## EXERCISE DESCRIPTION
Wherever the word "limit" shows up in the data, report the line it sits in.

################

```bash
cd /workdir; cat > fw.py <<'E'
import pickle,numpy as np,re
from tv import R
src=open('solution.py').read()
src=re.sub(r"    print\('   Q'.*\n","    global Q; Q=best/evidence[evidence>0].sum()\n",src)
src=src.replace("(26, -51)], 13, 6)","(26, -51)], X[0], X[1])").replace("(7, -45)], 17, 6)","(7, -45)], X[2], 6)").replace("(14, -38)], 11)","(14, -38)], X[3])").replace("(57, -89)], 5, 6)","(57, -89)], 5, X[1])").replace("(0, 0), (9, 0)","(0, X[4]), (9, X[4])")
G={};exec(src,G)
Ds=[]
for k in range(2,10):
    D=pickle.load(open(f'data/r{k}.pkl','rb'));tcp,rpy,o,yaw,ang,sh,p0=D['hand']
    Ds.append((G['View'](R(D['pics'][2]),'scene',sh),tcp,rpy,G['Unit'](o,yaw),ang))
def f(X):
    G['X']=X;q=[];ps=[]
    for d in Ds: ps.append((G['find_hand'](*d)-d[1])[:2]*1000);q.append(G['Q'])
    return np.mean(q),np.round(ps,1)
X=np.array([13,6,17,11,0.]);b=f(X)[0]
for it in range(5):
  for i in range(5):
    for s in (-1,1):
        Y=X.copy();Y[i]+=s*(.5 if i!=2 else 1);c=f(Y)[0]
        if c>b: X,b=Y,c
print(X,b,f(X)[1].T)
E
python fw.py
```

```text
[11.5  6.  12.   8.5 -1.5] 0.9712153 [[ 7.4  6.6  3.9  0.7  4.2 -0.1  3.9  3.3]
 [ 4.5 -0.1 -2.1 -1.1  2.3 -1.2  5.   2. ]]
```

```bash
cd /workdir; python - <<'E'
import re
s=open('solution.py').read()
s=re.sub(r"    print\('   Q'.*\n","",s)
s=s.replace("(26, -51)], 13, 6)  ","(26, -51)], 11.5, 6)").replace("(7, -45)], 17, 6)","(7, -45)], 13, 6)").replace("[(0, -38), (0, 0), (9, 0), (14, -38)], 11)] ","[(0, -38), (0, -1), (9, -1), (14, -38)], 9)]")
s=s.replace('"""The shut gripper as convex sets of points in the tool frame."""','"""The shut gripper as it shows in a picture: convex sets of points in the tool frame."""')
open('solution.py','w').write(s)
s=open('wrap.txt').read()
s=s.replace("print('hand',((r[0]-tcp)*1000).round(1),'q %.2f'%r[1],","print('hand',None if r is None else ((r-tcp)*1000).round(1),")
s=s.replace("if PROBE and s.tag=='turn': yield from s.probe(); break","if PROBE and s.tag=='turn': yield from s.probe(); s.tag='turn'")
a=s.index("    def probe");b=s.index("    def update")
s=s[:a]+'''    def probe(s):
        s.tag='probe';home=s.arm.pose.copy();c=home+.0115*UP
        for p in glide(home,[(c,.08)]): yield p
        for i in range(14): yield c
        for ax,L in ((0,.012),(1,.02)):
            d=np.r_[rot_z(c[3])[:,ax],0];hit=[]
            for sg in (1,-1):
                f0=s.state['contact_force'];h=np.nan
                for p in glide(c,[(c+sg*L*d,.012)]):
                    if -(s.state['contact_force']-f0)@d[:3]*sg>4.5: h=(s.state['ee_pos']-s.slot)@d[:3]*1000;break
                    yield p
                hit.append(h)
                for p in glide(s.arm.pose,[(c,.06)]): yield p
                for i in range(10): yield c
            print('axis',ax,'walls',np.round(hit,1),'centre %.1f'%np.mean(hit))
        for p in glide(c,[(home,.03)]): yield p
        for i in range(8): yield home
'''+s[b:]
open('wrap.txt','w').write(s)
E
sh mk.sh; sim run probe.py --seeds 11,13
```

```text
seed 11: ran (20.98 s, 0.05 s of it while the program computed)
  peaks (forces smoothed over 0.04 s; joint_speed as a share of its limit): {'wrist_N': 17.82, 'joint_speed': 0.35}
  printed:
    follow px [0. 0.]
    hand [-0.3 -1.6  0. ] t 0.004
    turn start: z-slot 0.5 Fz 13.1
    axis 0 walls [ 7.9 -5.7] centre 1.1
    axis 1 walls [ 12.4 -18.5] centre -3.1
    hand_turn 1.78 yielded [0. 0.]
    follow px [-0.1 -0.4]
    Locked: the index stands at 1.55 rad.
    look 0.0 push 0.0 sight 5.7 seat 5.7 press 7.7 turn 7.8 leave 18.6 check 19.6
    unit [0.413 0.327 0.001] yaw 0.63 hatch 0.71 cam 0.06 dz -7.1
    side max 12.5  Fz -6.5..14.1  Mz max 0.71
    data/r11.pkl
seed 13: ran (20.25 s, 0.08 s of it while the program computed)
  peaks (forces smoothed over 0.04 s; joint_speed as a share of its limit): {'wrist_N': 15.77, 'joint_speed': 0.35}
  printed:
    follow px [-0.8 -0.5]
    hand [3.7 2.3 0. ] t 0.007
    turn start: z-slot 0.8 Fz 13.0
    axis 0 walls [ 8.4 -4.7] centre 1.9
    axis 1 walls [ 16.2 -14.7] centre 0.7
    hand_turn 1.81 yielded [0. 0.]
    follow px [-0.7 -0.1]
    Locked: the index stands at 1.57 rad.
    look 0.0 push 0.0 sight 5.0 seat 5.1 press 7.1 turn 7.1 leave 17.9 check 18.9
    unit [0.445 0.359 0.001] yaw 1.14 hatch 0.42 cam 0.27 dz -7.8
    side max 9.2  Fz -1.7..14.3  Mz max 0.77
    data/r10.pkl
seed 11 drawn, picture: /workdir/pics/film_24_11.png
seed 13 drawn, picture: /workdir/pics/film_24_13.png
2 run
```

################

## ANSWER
  peaks (forces smoothed over 0.04 s; joint_speed as a share of its limit): {'wrist_N': 17.82, 'joint_speed': 0.35}
  peaks (forces smoothed over 0.04 s; joint_speed as a share of its limit): {'wrist_N': 15.77, 'joint_speed': 0.35}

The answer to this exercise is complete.